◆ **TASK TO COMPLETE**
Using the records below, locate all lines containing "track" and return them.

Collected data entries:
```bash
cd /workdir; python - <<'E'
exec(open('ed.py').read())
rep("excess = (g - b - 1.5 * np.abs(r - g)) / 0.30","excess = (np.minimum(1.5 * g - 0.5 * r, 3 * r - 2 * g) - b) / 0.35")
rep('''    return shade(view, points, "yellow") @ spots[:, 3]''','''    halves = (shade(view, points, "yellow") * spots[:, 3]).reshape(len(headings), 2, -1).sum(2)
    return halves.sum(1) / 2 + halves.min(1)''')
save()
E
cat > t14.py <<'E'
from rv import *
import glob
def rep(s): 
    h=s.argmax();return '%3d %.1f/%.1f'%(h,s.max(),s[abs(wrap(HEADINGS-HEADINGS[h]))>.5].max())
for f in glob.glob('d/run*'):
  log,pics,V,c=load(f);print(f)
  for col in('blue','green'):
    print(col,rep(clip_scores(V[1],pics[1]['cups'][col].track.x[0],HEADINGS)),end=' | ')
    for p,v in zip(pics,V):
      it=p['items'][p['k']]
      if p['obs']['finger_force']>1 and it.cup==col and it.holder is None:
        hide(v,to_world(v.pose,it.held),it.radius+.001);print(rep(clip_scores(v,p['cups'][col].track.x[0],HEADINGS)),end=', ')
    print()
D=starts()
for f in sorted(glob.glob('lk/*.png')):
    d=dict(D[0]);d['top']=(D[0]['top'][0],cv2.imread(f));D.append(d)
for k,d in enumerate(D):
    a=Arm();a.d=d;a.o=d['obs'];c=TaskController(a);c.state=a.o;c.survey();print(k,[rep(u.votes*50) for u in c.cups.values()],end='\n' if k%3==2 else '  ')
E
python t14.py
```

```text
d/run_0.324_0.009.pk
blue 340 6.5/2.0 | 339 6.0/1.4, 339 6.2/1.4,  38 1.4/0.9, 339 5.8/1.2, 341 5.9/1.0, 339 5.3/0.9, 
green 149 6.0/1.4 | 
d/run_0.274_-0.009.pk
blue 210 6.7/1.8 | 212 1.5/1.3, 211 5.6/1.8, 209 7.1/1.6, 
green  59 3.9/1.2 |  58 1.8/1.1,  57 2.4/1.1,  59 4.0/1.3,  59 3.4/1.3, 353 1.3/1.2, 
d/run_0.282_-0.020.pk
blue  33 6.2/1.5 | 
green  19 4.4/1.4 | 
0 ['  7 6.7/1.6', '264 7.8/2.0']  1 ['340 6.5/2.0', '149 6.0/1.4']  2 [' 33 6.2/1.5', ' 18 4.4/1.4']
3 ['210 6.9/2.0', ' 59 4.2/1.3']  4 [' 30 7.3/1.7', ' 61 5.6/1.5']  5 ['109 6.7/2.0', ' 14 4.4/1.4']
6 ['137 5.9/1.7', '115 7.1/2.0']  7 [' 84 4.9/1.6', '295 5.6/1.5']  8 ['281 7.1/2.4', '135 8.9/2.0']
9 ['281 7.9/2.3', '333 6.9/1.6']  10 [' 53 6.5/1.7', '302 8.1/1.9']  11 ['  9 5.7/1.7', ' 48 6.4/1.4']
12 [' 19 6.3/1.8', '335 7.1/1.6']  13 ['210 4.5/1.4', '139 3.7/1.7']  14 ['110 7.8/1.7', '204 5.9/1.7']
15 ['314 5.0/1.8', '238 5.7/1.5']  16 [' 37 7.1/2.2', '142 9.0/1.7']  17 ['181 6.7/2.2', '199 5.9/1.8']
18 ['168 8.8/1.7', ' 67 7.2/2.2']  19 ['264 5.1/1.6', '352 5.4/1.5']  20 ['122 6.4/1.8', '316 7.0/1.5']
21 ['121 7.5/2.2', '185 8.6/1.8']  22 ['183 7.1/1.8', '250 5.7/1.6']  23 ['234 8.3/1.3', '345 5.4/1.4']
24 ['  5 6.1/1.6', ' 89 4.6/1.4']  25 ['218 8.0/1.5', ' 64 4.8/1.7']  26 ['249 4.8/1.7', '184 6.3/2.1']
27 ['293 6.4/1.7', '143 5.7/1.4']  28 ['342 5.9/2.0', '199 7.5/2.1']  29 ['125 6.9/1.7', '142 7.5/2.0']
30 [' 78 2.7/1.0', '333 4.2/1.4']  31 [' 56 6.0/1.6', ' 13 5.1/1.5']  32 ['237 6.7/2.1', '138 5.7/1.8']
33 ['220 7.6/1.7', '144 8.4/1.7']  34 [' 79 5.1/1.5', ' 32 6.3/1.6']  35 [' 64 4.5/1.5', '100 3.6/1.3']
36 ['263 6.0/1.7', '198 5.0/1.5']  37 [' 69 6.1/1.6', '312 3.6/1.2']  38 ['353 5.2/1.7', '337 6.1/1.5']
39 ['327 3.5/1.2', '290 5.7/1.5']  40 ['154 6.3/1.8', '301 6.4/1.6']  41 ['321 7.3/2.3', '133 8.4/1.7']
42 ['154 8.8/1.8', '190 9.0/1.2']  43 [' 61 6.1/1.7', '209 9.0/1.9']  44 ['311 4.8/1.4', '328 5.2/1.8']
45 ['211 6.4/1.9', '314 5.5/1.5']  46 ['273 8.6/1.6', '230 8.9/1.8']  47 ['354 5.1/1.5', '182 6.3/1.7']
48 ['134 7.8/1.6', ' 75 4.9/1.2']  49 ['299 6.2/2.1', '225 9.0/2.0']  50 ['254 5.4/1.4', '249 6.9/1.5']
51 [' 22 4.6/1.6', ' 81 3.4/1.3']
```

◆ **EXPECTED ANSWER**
    print(col,rep(clip_scores(V[1],pics[1]['cups'][col].track.x[0],HEADINGS)),end=' | ')
        hide(v,to_world(v.pose,it.held),it.radius+.001);print(rep(clip_scores(v,p['cups'][col].track.x[0],HEADINGS)),end=', ')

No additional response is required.